Nul désir non plus de profondes transformations sociales. Il est mauvais, dit Olympe de Gouges, de faire pénétrer dans l’esprit du peuple l’irréalisable idée d’égalité dont un essai d’application pratique entraînerait une « boucherie universelle » [2]. Et elle exhorte au calme les masses populaires, rappelant avec sagesse aux ouvriers quelles conséquences fâcheuses aurait pour leur budget une grève, fût-elle de vingt-quatre heures[3]. Les femmes se croient d’ailleurs tenues de jouer, au milieu des passions déchaînées, un rôle conciliateur. Au mois de juin 1789, au moment de la grande lutte entre le Tiers et les ordres privilégiés qui aboutit à la formation de l’Assemblée nationale, Olympe de Gouges adjure le Tiers et la noblesse de faire un patriotique effort pour réaliser l’union nationale. Et si elle réprouve les nobles de refuser, par préjugé de caste, de siéger avec le Tiers, elle ne reconnaît pas au Tiers le droit de faire seul les lois[4]. On ne peut donc pas dire qu’Olympe de Gouges pêche par excès de hardiesse.

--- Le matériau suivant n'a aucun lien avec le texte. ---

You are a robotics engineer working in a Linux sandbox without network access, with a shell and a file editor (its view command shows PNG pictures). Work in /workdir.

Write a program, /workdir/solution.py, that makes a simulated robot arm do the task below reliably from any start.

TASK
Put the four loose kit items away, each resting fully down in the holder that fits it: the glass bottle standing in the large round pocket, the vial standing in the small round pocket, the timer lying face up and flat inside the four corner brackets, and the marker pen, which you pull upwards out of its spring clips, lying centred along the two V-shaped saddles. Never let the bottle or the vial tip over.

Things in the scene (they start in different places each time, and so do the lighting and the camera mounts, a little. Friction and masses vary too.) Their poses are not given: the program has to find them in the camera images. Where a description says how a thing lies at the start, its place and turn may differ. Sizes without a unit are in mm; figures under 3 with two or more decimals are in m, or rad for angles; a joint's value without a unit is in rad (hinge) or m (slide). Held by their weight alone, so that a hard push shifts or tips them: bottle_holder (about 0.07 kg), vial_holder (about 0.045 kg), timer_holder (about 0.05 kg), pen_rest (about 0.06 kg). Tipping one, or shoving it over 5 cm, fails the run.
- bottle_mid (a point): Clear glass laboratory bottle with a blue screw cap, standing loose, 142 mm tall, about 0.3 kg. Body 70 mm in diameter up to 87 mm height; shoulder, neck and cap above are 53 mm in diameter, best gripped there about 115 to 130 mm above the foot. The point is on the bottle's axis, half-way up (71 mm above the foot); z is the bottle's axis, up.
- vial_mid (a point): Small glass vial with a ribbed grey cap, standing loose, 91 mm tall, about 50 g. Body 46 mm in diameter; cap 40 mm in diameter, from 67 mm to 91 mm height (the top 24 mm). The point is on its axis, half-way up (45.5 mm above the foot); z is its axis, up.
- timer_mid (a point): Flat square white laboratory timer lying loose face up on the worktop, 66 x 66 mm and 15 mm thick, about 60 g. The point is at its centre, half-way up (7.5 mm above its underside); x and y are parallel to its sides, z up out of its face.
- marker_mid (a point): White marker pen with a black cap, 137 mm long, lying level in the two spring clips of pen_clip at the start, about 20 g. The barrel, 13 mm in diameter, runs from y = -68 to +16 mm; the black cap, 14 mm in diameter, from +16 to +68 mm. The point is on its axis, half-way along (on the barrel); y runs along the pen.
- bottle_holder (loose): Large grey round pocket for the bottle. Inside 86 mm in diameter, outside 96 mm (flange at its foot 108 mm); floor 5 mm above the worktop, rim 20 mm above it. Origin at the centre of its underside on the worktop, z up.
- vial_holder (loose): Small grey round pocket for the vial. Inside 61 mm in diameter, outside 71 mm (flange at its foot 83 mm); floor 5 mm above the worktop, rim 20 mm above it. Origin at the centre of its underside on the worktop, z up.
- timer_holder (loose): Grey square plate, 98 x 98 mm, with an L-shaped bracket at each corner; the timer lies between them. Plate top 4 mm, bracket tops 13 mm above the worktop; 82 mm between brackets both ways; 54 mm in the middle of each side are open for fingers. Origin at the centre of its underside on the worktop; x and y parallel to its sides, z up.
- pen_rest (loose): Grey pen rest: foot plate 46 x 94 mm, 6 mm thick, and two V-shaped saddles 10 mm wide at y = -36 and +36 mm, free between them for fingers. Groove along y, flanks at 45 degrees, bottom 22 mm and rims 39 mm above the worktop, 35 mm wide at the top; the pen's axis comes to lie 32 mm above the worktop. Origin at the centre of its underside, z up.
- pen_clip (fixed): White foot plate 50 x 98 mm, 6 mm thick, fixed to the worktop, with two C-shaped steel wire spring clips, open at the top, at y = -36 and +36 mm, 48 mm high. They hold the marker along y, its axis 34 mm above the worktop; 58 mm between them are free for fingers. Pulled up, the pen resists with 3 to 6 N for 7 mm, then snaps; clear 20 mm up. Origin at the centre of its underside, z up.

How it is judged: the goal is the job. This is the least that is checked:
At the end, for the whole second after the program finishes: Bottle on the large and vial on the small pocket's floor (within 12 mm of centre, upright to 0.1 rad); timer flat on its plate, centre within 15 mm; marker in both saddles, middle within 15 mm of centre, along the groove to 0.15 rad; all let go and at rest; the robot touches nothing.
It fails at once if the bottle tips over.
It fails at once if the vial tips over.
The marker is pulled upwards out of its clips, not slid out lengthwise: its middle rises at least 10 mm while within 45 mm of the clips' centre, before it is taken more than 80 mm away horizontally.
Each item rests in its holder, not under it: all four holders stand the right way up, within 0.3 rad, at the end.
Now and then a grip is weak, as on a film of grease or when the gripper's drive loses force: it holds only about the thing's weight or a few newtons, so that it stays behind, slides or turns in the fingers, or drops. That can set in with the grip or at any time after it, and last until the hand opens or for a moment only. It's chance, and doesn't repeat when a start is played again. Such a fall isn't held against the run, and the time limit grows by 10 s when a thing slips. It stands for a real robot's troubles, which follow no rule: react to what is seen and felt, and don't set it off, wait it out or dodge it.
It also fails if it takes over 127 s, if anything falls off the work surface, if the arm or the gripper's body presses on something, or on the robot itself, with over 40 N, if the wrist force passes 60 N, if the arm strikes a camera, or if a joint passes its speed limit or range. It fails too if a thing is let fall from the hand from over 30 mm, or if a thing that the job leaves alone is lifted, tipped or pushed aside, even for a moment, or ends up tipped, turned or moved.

Une femme, cependant, a émis, elle, des idées fort avancées sur la réorganisation politique et sociale de la France, c’est Sophie Rémi de Courtenai de la Fosse Ronde, qui s’est faite l’avocat des pauvres aux États Généraux.

Elle demande l’élection par le peuple des ministres, des généralissimes, de tous les officiers, une politique économique capable de remédier à la cherté des vivres et, pour assurer aux pauvres la subsistance, la main-mise sur tous les biens ecclésiastiques : les moines et les religieuses céderaient leurs couvents aux pauvres de l’un et l’autre sexe et vivraient eux-mêmes dans une évangélique pauvreté[5].

Mais c’est la question financière surtout qui préoccupait alors

  1. Paris, 1789.
  2. Le bonheur primitif.
  3. Lettre au peuple.
  4. Le cri du sage par une femme.
  5. L’argument des femmes aux États Généraux.